Até uns cinqüenta anos passados o grande
confidente do moço enamorado no Recife foi o lampião da esquina. Dali
deitavam-se os olhares à distância, às vezes até de uma calçada para o terceiro
andar dos sobradões antigos. O moço ficava horas inteiras de cabeça erguida,
"gargarejando" como se dizia. A rua não existia para ele. Somente a
varanda ao alto e a visão de Naninha lá em cima, de tranças, blusa de bolinhas
azuis, saia preta chegando aos pés, lencinho entre os dedos pronto para ser atirado
em direção a ele.
E o Juquinha ali firme. Acabara de fazer o
curso de Direito e estava praticando advocacia com o tio-padrinho. Tinha um bom
futuro pela frente, mas naquele instante era simplesmente um namorado recifense
dos primeiros anos do século XX: um molho de violetas na lapela, jaquetão de
gola de seda, colete de trespasse, plastrão vermelho, calça tabica, colarinho
duro, chapeu de coco cinzento.
Para eles nada mais havia: nem os carros que
passavam; nem as pessoas que se cruzavam; nem o menino que oferecia balas de
cambará e de hortelã; nem a preta vendedora de bolos, postada na esquina bem
perto; nem os balaieros que passavam apregoando com voz melódica; sequer o
próprio acendedor de lampiões, que chegava para a faina diária.

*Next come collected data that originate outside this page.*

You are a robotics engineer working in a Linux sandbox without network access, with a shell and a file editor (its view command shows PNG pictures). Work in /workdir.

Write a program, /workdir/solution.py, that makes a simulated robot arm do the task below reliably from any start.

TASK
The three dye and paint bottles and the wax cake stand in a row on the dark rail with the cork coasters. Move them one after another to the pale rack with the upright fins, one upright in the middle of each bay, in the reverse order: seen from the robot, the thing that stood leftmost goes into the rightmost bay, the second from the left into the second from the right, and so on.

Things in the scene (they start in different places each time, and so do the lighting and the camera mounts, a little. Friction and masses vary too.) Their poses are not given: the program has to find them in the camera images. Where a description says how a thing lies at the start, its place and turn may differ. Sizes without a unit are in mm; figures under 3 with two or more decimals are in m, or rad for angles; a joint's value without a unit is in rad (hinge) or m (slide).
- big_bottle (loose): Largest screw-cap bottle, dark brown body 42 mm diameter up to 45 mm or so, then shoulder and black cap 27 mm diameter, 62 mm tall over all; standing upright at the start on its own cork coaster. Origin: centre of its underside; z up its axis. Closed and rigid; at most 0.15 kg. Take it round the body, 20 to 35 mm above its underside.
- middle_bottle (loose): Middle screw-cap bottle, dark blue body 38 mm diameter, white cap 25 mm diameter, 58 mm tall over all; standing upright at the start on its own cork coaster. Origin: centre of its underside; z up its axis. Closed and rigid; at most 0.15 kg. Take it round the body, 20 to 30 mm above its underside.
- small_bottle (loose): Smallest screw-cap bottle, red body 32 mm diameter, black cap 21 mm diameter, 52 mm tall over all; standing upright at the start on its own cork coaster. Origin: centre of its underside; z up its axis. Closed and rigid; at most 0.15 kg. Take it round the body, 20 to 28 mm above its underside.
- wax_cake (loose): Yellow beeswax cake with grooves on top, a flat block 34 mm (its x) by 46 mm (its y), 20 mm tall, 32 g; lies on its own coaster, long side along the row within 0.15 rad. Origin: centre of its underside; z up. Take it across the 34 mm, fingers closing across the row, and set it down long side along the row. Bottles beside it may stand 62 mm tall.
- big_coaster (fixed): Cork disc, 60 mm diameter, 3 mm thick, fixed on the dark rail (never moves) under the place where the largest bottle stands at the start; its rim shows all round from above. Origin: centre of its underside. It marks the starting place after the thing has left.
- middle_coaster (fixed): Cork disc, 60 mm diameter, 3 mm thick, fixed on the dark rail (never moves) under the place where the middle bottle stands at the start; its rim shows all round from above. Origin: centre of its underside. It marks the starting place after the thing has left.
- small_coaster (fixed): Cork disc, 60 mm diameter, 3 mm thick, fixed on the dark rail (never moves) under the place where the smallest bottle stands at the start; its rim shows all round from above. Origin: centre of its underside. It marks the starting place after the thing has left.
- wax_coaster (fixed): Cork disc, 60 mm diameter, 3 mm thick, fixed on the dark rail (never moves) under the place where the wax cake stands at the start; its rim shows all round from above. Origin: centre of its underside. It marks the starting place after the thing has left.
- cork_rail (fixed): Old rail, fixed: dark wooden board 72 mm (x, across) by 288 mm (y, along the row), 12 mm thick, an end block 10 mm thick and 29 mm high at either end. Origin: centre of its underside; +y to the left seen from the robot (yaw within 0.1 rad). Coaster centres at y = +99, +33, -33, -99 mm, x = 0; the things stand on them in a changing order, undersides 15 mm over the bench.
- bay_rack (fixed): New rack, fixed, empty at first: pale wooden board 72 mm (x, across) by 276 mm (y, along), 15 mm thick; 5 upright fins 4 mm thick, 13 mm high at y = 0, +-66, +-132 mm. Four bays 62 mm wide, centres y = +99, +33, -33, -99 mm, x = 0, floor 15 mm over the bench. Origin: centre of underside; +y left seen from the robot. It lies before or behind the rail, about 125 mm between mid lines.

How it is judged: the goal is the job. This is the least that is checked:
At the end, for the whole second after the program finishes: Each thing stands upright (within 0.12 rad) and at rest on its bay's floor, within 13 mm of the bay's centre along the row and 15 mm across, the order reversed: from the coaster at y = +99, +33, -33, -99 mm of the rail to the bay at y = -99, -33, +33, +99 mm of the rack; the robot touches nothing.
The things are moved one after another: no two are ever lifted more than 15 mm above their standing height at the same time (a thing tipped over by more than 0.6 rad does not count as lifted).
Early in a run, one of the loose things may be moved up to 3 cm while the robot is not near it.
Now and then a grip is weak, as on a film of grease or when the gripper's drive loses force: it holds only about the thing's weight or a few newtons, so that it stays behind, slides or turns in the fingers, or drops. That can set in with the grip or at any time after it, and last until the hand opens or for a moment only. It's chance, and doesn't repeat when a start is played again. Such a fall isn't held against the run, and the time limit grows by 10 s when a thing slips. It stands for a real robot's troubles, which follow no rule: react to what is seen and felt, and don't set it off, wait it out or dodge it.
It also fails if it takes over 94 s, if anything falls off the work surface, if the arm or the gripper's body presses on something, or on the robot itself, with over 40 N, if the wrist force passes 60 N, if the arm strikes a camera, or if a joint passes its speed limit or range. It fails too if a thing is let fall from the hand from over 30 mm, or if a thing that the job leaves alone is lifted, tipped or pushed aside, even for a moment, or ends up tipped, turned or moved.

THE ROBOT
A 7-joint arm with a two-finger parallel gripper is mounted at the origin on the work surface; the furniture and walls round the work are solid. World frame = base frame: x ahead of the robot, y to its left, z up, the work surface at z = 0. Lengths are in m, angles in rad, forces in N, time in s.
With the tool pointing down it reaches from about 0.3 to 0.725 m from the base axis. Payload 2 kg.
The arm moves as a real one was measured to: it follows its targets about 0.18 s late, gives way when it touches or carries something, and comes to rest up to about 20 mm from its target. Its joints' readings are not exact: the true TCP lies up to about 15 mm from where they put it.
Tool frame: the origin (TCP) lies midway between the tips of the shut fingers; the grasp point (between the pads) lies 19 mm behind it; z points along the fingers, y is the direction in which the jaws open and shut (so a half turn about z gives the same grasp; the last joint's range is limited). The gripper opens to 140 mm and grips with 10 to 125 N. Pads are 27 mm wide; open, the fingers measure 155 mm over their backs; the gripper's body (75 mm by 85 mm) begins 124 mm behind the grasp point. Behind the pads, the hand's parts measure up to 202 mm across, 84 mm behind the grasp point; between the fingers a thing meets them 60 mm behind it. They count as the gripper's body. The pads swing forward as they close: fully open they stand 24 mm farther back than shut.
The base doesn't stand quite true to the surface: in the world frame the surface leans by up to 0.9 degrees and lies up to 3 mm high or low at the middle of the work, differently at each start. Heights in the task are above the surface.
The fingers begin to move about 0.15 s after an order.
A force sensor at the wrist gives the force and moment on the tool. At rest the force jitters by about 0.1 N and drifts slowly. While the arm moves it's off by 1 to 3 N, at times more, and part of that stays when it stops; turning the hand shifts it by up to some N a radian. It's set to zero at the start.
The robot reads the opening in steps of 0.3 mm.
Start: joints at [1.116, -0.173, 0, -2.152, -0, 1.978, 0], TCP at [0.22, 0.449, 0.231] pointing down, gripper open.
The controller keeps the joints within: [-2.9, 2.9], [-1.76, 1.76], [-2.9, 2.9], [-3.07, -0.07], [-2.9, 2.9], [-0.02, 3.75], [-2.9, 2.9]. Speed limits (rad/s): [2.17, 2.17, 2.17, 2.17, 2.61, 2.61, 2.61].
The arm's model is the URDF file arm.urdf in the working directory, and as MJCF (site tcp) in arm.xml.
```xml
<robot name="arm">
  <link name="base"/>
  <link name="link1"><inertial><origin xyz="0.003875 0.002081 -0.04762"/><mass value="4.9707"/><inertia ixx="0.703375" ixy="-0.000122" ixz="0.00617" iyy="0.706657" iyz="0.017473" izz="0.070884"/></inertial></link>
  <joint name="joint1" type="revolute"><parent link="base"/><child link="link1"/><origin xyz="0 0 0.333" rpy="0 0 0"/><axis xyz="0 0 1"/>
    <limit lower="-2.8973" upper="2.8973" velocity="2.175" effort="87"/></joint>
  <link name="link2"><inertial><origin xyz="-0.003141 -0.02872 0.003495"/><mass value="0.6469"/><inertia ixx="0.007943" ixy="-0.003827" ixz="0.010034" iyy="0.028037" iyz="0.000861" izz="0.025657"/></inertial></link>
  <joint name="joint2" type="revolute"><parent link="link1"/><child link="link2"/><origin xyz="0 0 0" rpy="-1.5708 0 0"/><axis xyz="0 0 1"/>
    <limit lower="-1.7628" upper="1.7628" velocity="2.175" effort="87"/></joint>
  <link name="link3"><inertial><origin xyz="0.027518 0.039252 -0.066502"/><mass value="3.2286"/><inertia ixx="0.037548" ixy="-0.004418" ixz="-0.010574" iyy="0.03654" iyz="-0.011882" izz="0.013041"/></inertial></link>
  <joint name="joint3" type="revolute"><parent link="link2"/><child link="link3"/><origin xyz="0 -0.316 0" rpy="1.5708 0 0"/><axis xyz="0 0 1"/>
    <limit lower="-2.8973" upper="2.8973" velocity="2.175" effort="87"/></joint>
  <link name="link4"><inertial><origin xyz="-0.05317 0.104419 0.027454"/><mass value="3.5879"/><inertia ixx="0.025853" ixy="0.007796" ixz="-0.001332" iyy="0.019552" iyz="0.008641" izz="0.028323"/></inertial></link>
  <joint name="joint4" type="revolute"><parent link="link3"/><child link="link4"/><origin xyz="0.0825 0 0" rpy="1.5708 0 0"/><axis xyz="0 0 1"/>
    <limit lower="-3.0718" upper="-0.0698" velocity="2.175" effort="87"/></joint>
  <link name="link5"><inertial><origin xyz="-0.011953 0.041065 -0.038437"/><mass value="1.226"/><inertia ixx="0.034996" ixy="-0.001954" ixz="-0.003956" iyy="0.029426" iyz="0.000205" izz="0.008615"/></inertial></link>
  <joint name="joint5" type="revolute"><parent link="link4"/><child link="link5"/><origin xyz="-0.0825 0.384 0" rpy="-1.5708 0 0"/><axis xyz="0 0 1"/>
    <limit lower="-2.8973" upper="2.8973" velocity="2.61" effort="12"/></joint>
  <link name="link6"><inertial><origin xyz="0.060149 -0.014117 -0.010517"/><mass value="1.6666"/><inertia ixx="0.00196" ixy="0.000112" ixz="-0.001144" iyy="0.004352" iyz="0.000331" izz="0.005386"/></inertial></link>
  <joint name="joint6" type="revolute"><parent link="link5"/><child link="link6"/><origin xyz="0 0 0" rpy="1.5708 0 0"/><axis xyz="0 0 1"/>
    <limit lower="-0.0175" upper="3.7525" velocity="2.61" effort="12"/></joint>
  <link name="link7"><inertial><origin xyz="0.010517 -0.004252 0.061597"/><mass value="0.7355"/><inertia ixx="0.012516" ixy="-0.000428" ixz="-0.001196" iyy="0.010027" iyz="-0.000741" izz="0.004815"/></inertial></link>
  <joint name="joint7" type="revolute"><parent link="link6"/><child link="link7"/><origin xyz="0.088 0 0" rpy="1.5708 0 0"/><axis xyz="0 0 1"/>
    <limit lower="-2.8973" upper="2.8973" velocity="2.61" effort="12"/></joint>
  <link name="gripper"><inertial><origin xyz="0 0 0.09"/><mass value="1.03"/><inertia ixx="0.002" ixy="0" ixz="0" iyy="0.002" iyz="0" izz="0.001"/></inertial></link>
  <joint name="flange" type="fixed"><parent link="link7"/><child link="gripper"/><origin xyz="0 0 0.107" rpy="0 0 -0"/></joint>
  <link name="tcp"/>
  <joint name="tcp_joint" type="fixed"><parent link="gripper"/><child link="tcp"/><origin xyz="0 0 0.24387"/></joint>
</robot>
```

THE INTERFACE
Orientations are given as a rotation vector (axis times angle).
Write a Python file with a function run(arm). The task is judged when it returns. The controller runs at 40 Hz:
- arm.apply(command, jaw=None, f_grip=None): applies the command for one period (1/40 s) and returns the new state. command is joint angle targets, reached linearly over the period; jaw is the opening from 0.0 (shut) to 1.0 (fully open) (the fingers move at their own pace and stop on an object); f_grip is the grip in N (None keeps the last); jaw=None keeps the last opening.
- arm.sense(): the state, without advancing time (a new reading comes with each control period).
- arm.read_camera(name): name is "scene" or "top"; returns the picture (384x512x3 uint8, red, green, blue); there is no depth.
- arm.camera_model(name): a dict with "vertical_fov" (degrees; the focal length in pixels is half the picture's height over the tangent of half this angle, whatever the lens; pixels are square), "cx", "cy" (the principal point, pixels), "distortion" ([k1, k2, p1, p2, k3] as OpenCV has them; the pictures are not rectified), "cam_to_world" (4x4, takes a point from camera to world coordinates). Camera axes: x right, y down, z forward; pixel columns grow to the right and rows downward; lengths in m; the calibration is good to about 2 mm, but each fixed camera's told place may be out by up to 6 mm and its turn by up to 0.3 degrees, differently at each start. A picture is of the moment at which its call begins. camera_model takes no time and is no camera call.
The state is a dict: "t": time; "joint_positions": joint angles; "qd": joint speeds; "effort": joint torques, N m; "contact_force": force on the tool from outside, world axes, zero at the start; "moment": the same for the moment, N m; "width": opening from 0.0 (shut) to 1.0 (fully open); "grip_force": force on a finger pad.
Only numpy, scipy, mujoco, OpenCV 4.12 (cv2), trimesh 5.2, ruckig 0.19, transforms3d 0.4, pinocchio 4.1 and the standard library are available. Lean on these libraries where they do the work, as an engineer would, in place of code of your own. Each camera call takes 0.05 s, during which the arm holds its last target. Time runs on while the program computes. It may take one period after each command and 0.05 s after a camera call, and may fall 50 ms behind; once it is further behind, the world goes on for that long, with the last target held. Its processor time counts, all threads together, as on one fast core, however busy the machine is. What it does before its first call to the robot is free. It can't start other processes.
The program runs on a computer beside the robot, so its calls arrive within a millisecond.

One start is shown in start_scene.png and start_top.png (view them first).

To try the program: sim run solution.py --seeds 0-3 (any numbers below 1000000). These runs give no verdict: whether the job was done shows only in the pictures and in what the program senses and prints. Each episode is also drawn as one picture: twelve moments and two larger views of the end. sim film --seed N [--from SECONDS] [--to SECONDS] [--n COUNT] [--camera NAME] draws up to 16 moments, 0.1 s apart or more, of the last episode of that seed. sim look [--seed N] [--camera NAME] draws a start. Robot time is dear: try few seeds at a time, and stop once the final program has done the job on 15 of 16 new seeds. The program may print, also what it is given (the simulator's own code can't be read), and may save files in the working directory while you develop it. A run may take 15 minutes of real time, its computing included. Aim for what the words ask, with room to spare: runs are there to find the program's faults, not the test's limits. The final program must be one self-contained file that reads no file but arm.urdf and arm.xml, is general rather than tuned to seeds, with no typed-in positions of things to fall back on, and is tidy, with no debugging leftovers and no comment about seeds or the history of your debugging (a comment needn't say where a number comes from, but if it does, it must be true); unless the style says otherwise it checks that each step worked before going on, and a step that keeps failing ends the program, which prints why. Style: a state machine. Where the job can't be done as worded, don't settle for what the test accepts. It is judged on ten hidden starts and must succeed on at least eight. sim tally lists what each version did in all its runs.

Meses de namoro assim à distância. Uma ou
outra cartinha por intermédio da comadre Iluminata que morava perto. Raras,
muito raras mesmo, às vezes que conseguiam conversar no postigo da casa da
comadre protetora do namoro. Embora correndo para ir tomar um transporte que nunca
chegava, num disfarce quando notava a aproximação de algum estranho, esses
momentos eram inesquecíveis: ele de fora, ela de dentro. Mãos que se agarravam,
rostos que se juntavam pela primeira vez, uma madeixa da moça roçando levemente
pela fronte do rapaz. As conversas, as promessas, os olhares profundos. Os
beijos eram raros, ou quase não havia. Isso só depois do noivado, e assim mesmo
apenas nas faces. Contudo ainda havia quem criticasse:
- Um "chamego", Dona Nanu. Uma
pouca vergonha...
Às vezes o velho Cazuza aparecia sem ninguém
esperar. Chegava brabo. Recebera uma denúncia e saíra de casa violento.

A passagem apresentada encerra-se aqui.